Ce qui suppose ne pas traiter avec une arrogance hautaine les opposants, parfois des poignées de paysans et de pêcheurs se battant avec leurs moyens et leurs arguments - qui ne font guère le poids face à la morgue des certitudes technocratiques - contre la construction de centrales nucléaires dans leur région. « L’usage du nucléaire doit être l’objet d’une réflexion qui dépasse les experts », fait valoir l’économiste Matsuto Uchihashi.
A partir des années 1960, le Japon de l’expansion s’est lancé tête baissée dans une croissance exponentielle en prenant des risques énormes pour sa population, dont l’une des conséquences fut les maladies de la pollution comme celle de Minamata (intoxication par le mercure déversé en mer) : des milliers de morts et des « enfants-larves ». Après des décennies de lutte, les mouvements de citoyens ont réussi à faire condamner les pollueurs bien que des malades n’aient pas encore été indemnisés. Le contexte historique et économique comme le risque sont différents. Assurément.
Mais l’état d’esprit des pollueurs d’hier et des opérateurs nucléaires d’aujourd’hui est-il si éloigné par leur non-respect du principe de précaution et de primauté de la santé des populations ? Délibéré et cynique dans le cas des pollueurs. Insuffisamment pris en compte dans celui des opérateurs nucléaires. Peut-être. Mais, dans les deux cas, la rentabilité à court terme est passée avant les principes de sécurité à long terme. Tepco, opérateur de la centrale de Fukushima, n’est pas seul en cause : tous ses homologues à travers l’Archipel agissent de la même manière.
On aurait tort, pour autant, de faire de la catastrophe de Fukushima un problème spécifique au Japon : les carences politiques, la collusion entre l’administration et les intérêts privés, ont accentué le trait. Quelle que soit l’option - nucléaire ou non -, la question est valable partout : doit-on laisser la gestion du nucléaire à des entreprises privées dont la logique est par définition la rentabilité ? Si c’est le cas, de quels moyens l’Etat, supposé défendre les intérêts de la communauté, se dote-t-il pour les contraindre à respecter ladite « responsabilité sociale de l’entreprise ».

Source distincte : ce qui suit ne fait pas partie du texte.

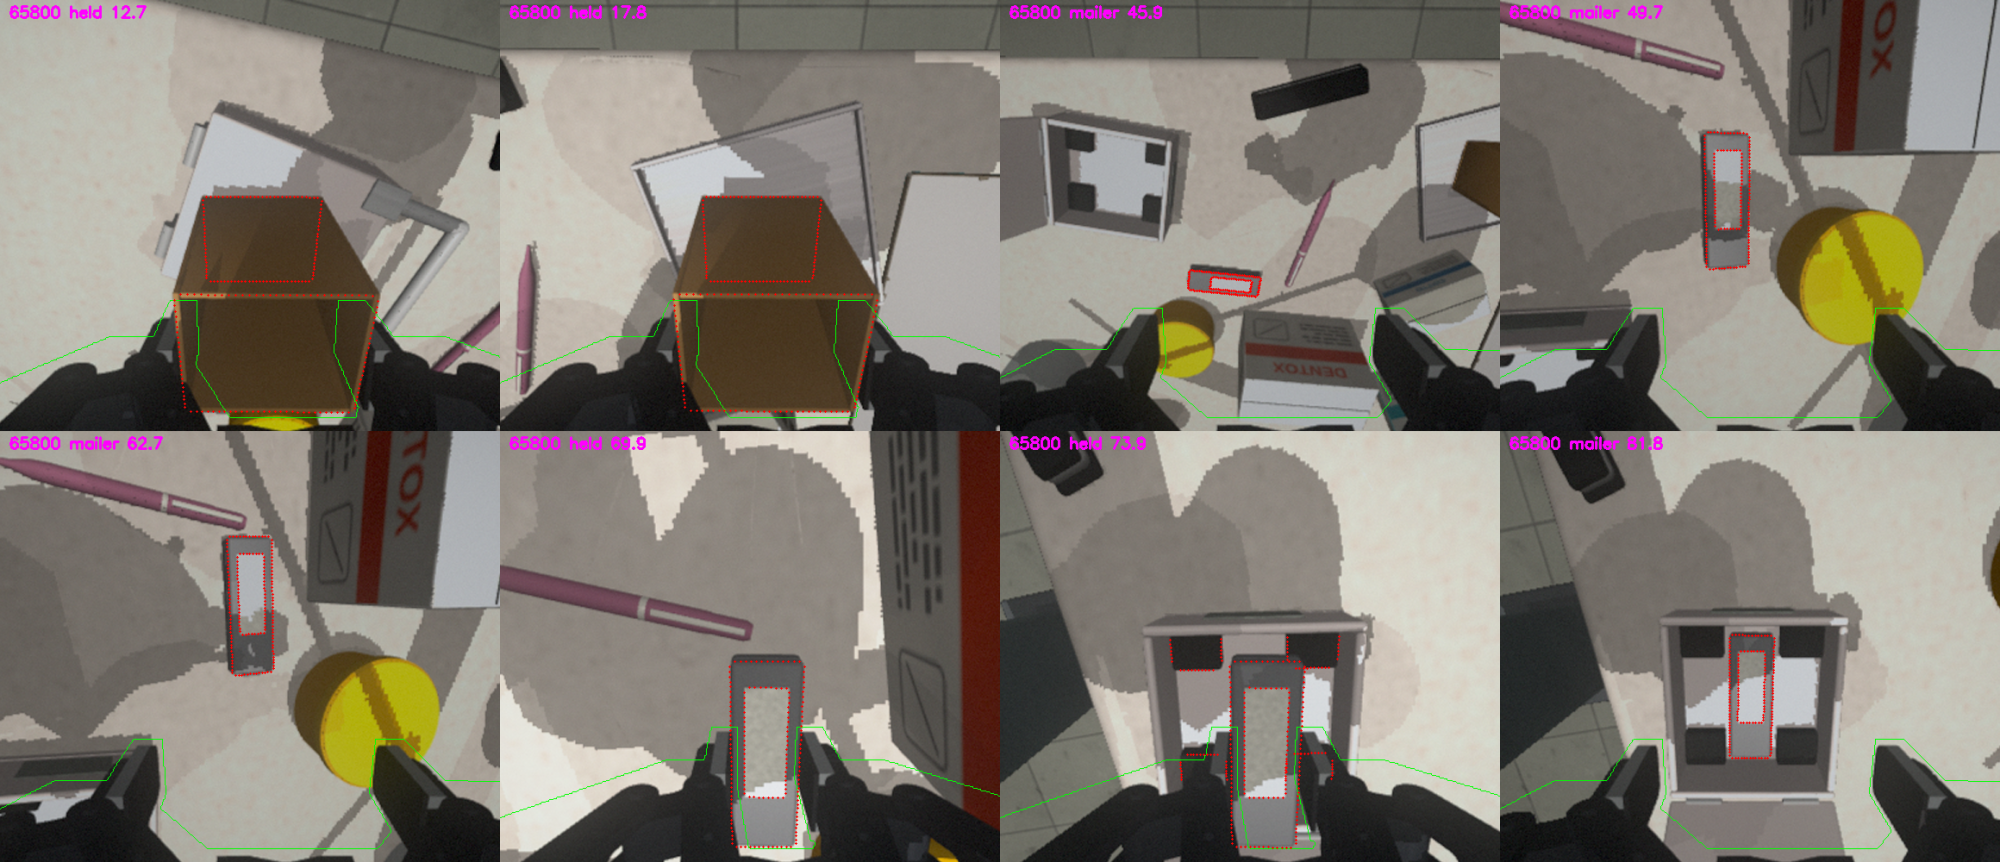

A cet impératif renforcement du contrôle par l’Etat s’ajoutent des choix : « Les Japonais sont placés devant un dilemme : continuer à suivre aveuglément l’élite au pouvoir, avec les risques qui sont devenus une réalité, ou bien opter pour un développement durable. Ils ne peuvent avoir les deux en même temps », fait valoir Andrew DeWitt, professeur d’économie politique à l’université Rikkyo à Tokyo (« The Earthquake in Japanese Energy Policy », The Asia-Pacific Journal, 28 mars).

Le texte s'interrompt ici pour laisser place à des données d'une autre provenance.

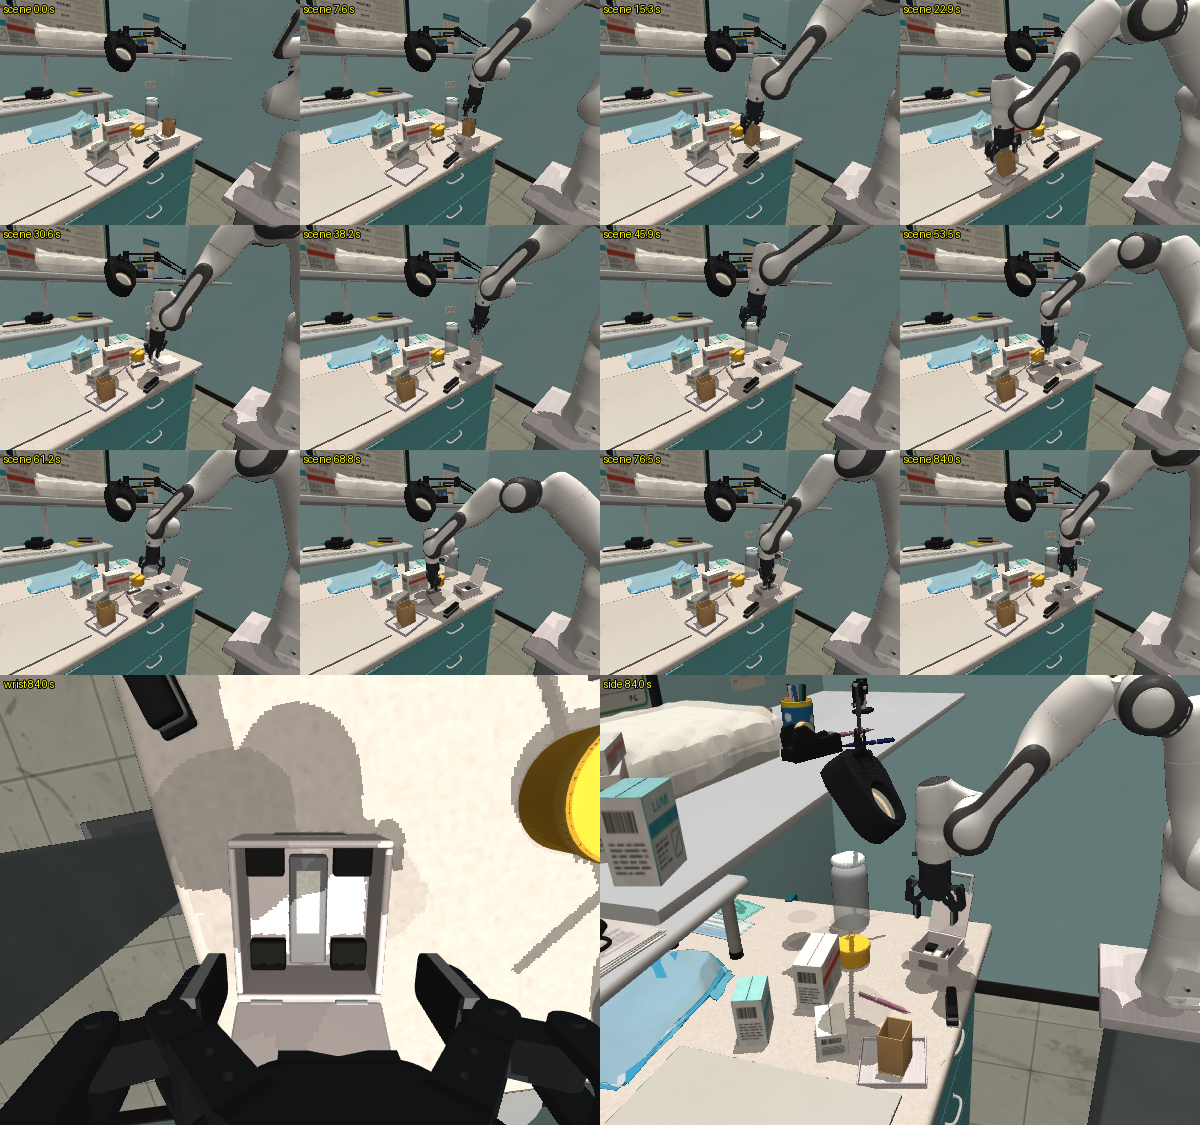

Cette catastrophe, qui est loin d’être terminée, a fait entrer le Japon dans une nouvelle ère. Et c’est de la prise de conscience par ses citoyens qu’il s’agit bien d’un tournant dans l’histoire nationale, et qu’il est temps pour eux de se faire entendre et de ne pas s’en remettre à leur élite actuelle, que dépendra leur avenir.